The Indians finished in 4th place in the conference and qualified for the 1961 Southern Conference men's basketball tournament, held at the Richmond Arena. William & Mary defeated fifth-seed Furman in the quarterfinals and top-seeded, and #8 in the country, West Virginia in the semifinals before falling to seventh-seed George Washington in the championship game.

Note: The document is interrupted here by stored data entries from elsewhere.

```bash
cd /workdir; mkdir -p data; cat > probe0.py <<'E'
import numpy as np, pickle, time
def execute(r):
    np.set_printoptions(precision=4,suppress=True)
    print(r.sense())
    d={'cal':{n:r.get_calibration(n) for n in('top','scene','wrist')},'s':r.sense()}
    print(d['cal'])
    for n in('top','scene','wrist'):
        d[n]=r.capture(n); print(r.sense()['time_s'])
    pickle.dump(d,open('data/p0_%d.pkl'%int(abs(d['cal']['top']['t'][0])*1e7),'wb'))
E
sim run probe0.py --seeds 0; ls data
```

The Indians did not participate in a post-season tournament.

==Program notes==
- Jeff Cohen was named the Southern Conference Men's Basketball Player of the Year, the first ever conference player of the year award for a William & Mary player. The only other players to be named conference players of the year (SoCon, ECAC South, or CAA) have been Tom Jasper in 1970–71 and Marcus Thornton in 2014–15.
- William & Mary's appearance in the Southern Conference championship game would be the second of nine such appearances (the others came in 1959, 1965, 1975, 1983, 2008, 2010, 2014, and 2015). Each of these games were also losses.

==Schedule==

| Regular season |

| Date time, TV | Rank^{#} | Opponent^{#} | Result | Record | Site city, state |
Regular season
| * |  | Hampden–Sydney | W 113–75 | 1–0 | Blow Gymnasium Williamsburg, VA |
| December 3 |  | at West Virginia | L 72–74 | 1–1 (0–1) | Stansbury Hall Morgantown, WV |
| December 5* |  | at Tennessee | L 76–83 | 1–2 | University of Tennessee Armory–Fieldhouse Knoxville, TN |
| December 10 |  | VMI | W 66–58 | 2–2 (1–1) | Blow Gymnasium Williamsburg, VA |
| December 14 |  | at George Washington | W 61–57 | 3–2 (2–1) | Fort Myer Gymnasium Fort Myer, VA |
| December 17 |  | Davidson | W 54–49 | 4–2 (3–1) | Blow Gymnasium Williamsburg, VA |
| December 20* |  | Virginia | W 80–50 | 5–2 | Memorial Gymnasium Charlottesville, VA |
| December 29* |  | vs. Virginia UR Invitational | W 91–75 | 6–2 | Richmond Arena Richmond, VA |
| December 30* |  | at Richmond UR Invitational | L 87–101 | 6–3 | Richmond Arena Richmond, VA |
| January 3 |  | at Furman | L 56–78 | 6–4 (3–2) | Greenville Memorial Auditorium Greenville, SC |
| January 4 |  | at Davidson | L 45–54 | 6–5 (3–3) | Johnston Gym Davidson, NC |
| January 7 |  | at Richmond | W 63–60 | 7–5 (4–3) | Richmond Arena Richmond, VA |
| January 10 |  | The Citadel | L 63–64 | 7–6 (4–4) | Blow Gymnasium Williamsburg, VA |
| January 14 |  | VPI | W 74–60 | 8–6 (5–4) | Blow Gymnasium Williamsburg, VA |
| January 28 |  | vs. West Virginia | L 69–76 | 8–7 (5–5) | Norfolk Municipal Auditorium Norfolk, VA |
| February 1 |  | Furman | W 65–57 | 9–7 (6–5) | Blow Gymnasium Williamsburg, VA |
| February 8* |  | at Navy | L 69–76 | 9–8 | Dahlgren Hall Annapolis, MD |
| February 11 |  | George Washington | W 85–80 | 10–8 (7–5) | Blow Gymnasium Williamsburg, VA |
| February 14 |  | at VPI | L 67–85 | 10–9 (7–6) | War Memorial Gymnasium Blacksburg, VA |
| February 17 |  | at VMI | W 86–77 | 11–9 (8–6) | Cormack Field House Lexington, VA |
| February 25 |  | Richmond | W 105–84 | 12–9 (9–6) | Blow Gymnasium Williamsburg, VA |
1961 Southern Conference Basketball Tournament
| March 2 |  | at (5) Furman Quarterfinals | W 86–84 ^{3OT} | 13–9 | Richmond Arena Richmond, VA |
| March 3 |  | vs. No. 8 (1) West Virginia Semifinals | W 88–76 | 14–9 | Richmond Arena Richmond, VA |
| March 4 |  | vs. (7) George Washington Championship | L 82–93 | 14–10 | Richmond Arena Richmond, VA |
*Non-conference game. ^{#}Rankings from AP Poll. (#) Tournament seedings in parentheses.